“Diabetes is a chronic disease that occurs either when the pancreas does not produce enough insulin or when the body cannot effectively use the insulin it produces. Insulin is a hormone that regulates blood sugar. Hyperglycaemia, or raised blood sugar, is a common effect of uncontrolled diabetes and over time leads to serious damage to many of the body’s systems, especially the nerves and blood vessels.” -WHO (2018)
The prevalence of Diabetes has increased in low and middle-income countries. Diabetes increases the risk of a range of eye diseases, but the main cause of blindness associated with diabetes is diabetic retinopathy.
According to the World Health Organization (WHO), diabetic retinopathy causes blindness in almost 5 million people worldwide. As the leading cause of vision loss in working-age adults, diabetic eye disease thus represents a significant global socioeconomic and healthcare problem.
What is diabetic retinopathy and what causes it?

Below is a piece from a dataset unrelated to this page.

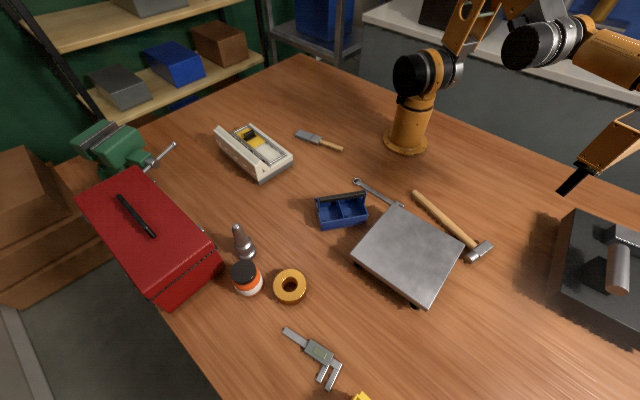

Diabetic retinopathy is an eye condition caused by diabetes. It affects the small blood vessels and light sensitive tissues in the back of the eye (retina). This condition is primarily caused due to high blood sugar levels and if left untreated can lead to vision loss.
Am I at risk for vision problems?
If you have any type of diabetes you can get diabetic retinopathy. This includes people with type 1, type 2, and gestational diabetes, which is diabetes that occurs during pregnancy. Your risk gets higher the longer you have diabetes. More than 2 in 5 Americans with diabetes have some stage of diabetic retinopathy. The good news is that you can lower your risk by controlling your diabetes!
When should I get an eye exam?
The best diagnostic for diabetic retinopathy is a dilated eye exam.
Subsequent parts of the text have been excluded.